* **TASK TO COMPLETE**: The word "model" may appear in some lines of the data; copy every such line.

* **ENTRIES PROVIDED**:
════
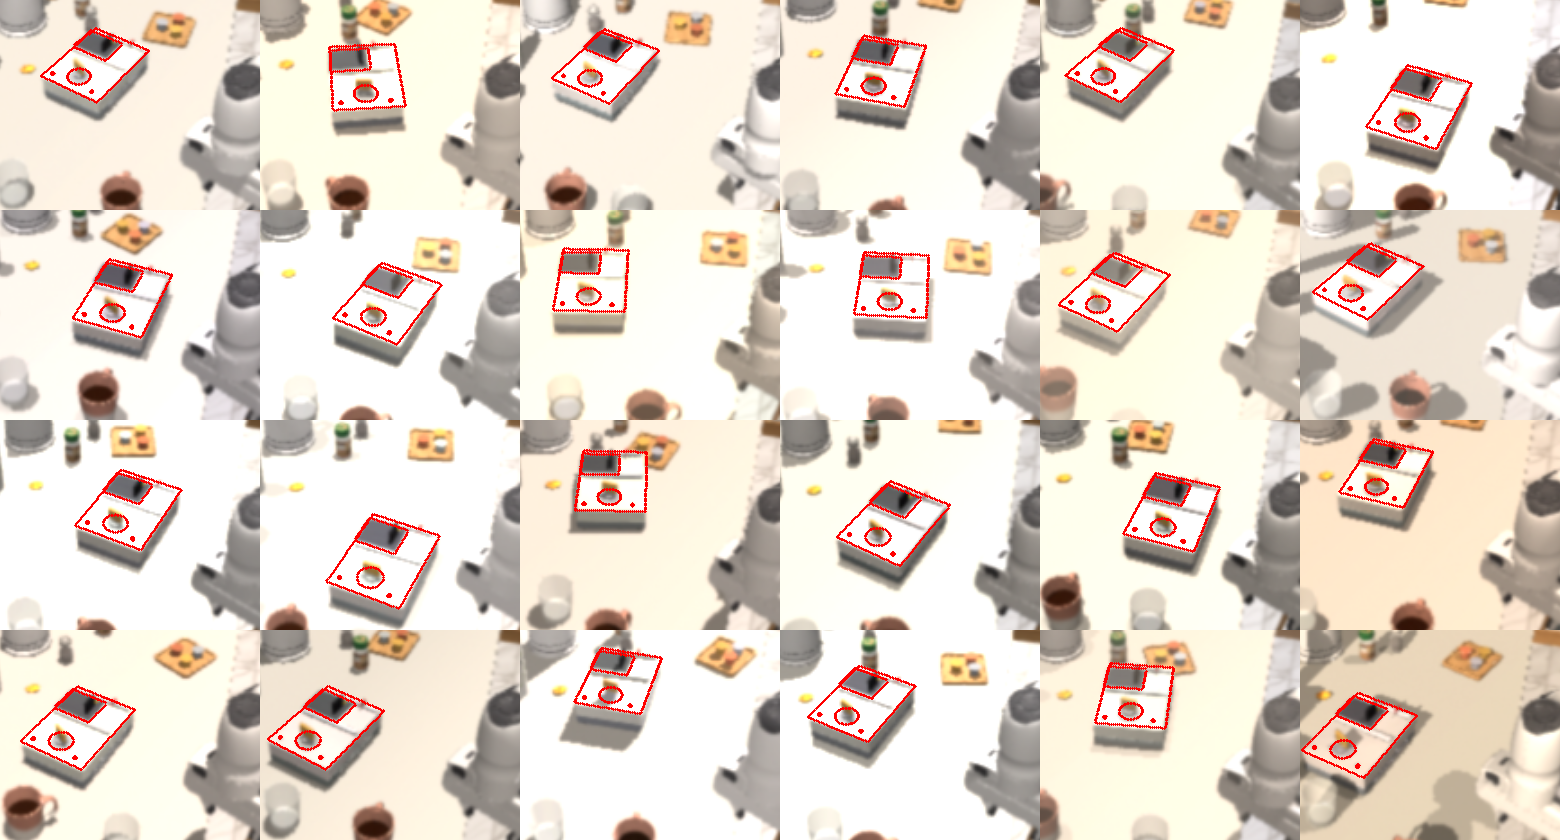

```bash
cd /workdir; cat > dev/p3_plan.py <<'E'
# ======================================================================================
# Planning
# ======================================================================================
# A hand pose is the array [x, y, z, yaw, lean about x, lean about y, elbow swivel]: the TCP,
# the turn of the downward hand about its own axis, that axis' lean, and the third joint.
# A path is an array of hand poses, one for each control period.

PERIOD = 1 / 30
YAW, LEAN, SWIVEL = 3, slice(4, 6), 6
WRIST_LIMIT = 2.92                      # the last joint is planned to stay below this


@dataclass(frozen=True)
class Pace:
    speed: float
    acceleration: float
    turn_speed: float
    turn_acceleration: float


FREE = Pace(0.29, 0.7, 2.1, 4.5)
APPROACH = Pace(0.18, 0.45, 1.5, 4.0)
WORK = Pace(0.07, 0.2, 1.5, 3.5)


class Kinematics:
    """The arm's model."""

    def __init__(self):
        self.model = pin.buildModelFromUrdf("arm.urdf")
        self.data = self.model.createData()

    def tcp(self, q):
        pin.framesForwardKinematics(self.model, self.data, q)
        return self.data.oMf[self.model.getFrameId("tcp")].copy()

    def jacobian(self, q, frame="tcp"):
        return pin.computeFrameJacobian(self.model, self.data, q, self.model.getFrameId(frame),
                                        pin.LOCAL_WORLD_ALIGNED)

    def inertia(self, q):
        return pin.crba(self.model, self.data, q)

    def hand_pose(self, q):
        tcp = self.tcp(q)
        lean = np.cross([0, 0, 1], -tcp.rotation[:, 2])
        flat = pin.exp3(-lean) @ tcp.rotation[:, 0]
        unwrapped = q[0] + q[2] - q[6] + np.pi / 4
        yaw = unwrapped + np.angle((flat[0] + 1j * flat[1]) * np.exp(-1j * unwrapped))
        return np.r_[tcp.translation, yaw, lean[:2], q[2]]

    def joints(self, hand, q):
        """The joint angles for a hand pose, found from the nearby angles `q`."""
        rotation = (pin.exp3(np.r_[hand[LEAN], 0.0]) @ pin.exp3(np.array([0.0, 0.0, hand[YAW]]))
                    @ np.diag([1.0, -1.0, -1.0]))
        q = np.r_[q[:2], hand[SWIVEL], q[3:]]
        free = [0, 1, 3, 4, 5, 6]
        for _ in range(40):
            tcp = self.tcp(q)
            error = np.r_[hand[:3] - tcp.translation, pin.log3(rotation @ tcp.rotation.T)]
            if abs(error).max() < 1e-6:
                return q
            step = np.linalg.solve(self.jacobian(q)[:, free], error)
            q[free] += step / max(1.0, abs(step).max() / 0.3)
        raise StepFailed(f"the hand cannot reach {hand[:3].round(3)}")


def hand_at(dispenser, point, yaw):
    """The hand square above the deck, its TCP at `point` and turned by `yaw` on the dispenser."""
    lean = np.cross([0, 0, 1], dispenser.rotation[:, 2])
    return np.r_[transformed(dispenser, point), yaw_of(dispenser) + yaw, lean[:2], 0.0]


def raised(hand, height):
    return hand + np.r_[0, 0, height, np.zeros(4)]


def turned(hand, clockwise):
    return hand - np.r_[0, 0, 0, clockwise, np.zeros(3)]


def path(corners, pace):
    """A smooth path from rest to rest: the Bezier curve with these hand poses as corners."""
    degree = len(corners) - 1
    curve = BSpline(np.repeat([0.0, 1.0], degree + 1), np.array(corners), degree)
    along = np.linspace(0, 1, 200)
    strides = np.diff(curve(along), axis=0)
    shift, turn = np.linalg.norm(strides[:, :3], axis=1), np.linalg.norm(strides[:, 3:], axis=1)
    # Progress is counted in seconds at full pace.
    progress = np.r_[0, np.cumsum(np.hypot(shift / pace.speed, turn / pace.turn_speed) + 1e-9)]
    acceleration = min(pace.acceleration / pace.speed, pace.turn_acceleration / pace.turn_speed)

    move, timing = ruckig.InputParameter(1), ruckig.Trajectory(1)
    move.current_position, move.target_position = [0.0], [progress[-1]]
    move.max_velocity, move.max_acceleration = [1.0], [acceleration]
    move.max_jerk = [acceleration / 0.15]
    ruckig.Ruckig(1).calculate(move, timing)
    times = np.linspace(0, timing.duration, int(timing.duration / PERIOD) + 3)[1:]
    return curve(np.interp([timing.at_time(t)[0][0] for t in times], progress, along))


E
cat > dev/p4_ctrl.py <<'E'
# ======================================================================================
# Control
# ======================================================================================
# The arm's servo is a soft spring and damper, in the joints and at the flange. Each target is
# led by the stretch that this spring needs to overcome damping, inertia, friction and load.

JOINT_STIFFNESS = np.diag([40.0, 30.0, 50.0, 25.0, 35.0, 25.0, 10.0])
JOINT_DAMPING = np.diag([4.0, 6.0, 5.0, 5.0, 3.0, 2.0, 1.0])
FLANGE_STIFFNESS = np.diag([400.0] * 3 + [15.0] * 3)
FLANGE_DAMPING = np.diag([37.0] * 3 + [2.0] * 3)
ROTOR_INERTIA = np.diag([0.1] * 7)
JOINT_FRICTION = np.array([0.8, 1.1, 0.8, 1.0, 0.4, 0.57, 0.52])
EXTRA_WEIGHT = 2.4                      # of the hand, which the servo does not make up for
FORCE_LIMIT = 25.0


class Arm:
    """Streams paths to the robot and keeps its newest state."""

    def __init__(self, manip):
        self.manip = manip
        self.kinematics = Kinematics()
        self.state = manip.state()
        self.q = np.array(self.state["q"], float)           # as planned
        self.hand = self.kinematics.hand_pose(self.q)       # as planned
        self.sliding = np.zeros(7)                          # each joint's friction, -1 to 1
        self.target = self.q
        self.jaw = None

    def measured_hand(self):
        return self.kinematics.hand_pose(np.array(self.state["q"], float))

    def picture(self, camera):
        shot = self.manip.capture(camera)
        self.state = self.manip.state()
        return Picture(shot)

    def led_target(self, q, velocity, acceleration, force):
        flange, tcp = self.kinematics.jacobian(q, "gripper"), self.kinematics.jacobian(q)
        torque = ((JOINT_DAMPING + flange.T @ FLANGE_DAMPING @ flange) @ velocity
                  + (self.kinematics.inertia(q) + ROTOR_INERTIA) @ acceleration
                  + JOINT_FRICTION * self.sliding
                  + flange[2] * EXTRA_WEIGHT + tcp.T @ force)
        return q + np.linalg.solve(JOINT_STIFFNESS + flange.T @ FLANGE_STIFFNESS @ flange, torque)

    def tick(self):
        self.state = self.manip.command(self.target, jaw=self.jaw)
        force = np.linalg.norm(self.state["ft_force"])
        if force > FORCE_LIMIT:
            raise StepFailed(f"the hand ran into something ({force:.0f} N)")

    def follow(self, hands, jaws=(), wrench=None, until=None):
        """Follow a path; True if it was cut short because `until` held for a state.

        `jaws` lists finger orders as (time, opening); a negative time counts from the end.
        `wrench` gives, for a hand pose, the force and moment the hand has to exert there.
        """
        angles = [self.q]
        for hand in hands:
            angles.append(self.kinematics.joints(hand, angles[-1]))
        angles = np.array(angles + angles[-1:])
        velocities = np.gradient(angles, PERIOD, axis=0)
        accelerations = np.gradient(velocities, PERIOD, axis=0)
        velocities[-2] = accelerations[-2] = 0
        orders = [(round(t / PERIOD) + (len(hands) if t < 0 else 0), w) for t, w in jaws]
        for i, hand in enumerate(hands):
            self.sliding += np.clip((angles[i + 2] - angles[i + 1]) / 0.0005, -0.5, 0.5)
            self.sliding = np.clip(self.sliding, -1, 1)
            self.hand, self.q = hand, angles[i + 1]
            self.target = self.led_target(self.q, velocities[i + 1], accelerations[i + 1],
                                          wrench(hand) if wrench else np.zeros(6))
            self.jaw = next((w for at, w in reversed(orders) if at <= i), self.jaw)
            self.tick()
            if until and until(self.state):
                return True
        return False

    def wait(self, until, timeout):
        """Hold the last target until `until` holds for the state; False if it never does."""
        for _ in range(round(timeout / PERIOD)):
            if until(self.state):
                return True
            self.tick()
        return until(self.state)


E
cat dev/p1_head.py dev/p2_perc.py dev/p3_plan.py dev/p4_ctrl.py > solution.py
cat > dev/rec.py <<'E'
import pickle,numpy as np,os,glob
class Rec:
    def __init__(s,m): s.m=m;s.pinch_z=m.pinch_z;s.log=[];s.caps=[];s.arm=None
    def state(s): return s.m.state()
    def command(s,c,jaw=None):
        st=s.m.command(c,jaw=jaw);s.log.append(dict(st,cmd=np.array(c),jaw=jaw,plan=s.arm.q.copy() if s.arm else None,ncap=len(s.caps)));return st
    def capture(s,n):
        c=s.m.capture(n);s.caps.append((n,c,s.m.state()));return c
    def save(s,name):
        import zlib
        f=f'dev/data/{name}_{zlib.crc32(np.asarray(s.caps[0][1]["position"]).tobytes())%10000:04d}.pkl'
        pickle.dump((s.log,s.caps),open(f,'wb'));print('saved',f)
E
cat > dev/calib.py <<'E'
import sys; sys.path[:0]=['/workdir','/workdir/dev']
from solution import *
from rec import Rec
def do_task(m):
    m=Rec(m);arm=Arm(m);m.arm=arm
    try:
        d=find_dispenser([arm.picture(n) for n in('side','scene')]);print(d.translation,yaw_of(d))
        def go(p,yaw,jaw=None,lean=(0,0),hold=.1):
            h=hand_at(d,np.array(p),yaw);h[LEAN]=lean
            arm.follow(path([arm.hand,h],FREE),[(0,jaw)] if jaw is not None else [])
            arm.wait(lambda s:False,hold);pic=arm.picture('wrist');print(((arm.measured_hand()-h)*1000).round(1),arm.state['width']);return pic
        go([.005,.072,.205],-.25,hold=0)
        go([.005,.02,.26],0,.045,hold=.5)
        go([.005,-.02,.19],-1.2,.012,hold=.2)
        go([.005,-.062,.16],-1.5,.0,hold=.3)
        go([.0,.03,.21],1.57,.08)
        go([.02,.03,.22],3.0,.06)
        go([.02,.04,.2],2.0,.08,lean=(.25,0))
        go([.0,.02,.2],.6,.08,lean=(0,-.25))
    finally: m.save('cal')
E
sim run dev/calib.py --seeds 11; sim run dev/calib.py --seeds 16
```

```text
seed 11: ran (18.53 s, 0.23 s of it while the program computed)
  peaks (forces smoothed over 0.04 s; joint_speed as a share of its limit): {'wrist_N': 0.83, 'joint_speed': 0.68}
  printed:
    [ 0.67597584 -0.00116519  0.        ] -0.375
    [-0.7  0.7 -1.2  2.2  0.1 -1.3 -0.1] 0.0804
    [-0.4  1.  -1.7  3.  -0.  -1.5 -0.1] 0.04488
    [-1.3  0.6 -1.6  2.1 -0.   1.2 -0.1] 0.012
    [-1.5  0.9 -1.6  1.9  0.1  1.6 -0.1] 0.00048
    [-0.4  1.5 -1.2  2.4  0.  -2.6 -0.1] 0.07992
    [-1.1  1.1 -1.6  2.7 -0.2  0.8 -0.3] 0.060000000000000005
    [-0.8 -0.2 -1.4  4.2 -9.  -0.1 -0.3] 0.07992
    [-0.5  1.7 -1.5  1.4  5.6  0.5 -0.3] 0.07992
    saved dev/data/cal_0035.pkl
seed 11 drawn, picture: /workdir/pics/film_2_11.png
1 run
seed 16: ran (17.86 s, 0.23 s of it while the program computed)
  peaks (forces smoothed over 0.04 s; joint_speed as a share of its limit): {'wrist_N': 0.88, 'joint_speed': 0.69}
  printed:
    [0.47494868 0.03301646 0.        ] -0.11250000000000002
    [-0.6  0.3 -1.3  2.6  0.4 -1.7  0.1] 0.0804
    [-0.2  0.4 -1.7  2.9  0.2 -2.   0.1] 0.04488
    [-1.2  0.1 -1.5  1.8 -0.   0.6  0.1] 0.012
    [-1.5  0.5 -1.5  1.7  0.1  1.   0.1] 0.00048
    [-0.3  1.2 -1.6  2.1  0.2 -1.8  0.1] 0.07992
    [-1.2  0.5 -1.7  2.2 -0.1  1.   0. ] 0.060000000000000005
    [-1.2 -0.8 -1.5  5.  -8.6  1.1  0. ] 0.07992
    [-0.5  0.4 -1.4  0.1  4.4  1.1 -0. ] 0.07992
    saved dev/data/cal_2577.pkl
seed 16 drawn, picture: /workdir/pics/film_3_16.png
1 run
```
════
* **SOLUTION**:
    """The arm's model."""
        self.model = pin.buildModelFromUrdf("arm.urdf")
        self.data = self.model.createData()
        pin.framesForwardKinematics(self.model, self.data, q)
        return self.data.oMf[self.model.getFrameId("tcp")].copy()
        return pin.computeFrameJacobian(self.model, self.data, q, self.model.getFrameId(frame),
        return pin.crba(self.model, self.data, q)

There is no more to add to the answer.